E3-1220 Xeon Processor
120GB Samsung SSD
250GB WD Blue SSD
1TB WD HDD
EVGA NVIDIA GeForce GTX 260
24GBs of RAM 2-4GB Hynix and 2-8GB Samsung
EVGA 500w 80+ PSU

The only thing I have not tested is the PSU, but I do not (think) it's the issue. So here's what is going on.

It starts acting peculiar when restarting from Windows. Yes, I said restarting. The computer will actually turn off for about 3-5 seconds and automatically turn itself back on. It will then start to POST as if I had restarted the computer. With Award BIOS based motherboards, it will generally skip the processor information and single beep upon a simple reboot, at least that's been my experience with how Gigabyte boards act. Now this is where it starts getting poopy.

Most of the time, if it's going to do the reboot loop thing, it usually stops when it is time to detect the RAM. It will hang for a few seconds and then shut off. After 3-5 seconds, it will turn itself back on but this time it will beep once and display everything as if I did a cold startup. Then there's a 50 to 80% chance it will stop at the memtest area again and repeat the turn off and turn back on boot loop. Although there are times that it won't reach the memtest and it will get stuck again and then just power off and power back on. So while I'm not going to say it can't be the RAM because one of the things I have tried is taking out all sticks of RAM except for one and I have also swapped different sticks out, no difference.

Although, sometimes it will boot just fine while taking no action, but this is where it gets strange again. Windows 2000 will boot just fine 100% of the time. Once POST is done and control is handed off to the bootloader, it will never turn itself back off on its own. However, Windows 7 most of the time will not boot properly and will freeze on the boot screen just before control is handed off to the operating system. If I start it in safe mode, it will boot into the GUI. No problem! Normal mode, will not though. I did get it to boot into normal mode once. I tried system restore but it had failed. I also ran the Windows 7 memory tester and it didn't seem to find any issues with the RAM. I haven't tried memtest yet but I may just to thoroughly test out the RAM just to be certain something isn't going on with all the sticks for some reason.

So Windows 2000 is fine and I can run it under load and nothing weird happens, I don't get any blue screens, no random restarts or shut downs, it just works like nothing was wrong.

Now, here are all the things I have tried so far.

Disconnected all hard drives from motherboard, no difference. Swapped RAM modules and tested in different slots, no difference. Swapped video cards, no difference. Removed video card all together, beeps 4 times and then shuts off by itself after about 10 seconds and turns itself back on again, so no difference apparently. I reseated all power connectors on motherboard, no difference. Although if it were a power/supply issue, I'm pretty sure this behavior would be much more consistent or be a problem even during normal operation within Windows.

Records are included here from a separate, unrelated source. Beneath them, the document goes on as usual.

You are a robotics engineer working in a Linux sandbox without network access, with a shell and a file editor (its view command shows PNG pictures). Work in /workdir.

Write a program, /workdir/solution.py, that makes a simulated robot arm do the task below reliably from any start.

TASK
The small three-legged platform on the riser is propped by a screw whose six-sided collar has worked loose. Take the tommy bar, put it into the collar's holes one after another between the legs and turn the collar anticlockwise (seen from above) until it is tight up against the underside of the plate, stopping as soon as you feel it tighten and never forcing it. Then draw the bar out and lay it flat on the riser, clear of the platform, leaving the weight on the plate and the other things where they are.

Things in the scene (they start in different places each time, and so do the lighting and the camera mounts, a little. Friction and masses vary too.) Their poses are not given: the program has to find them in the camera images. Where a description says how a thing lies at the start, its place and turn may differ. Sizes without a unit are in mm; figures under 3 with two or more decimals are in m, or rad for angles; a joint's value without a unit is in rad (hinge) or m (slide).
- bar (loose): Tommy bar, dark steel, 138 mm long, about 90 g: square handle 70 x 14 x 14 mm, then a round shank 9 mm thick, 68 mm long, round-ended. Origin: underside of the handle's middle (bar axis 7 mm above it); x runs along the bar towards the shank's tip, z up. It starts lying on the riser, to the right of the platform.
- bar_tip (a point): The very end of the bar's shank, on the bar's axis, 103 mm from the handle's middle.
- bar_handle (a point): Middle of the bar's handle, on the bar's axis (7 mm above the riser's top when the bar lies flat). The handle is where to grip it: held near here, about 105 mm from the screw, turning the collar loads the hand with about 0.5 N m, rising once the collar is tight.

I did not do anything with the CPU, but again, I think if it were a CPU issue, it would be apparent during normal operation and not just during POST. It's not an overheating issue either as I do monitor that closely and my heatsink is huge along with the fan. It's actually the coolest (running) system I've ever built, no pun intended. I reflashed the BIOS with the latest version (which it was already running but I flashed it again just to be sure there wasn't something weird going on with it), no difference. I've replaced the CMOS battery, which the original was fine anyway since I tested it with a multimeter and it was reading 3 volts. But this is where things got a bit weirder, but more on that in a minute. I've even used a can of air to blow out the system, just in case a piece of dirt was causing issues in shorting something out, no change there either. I've also switched between loading fail-safe and optimized defaults in the BIOS, neither makes a difference. I've also took the CMOS battery out, left it out, killed power to the system to force settings to go back to factory defaults, no difference.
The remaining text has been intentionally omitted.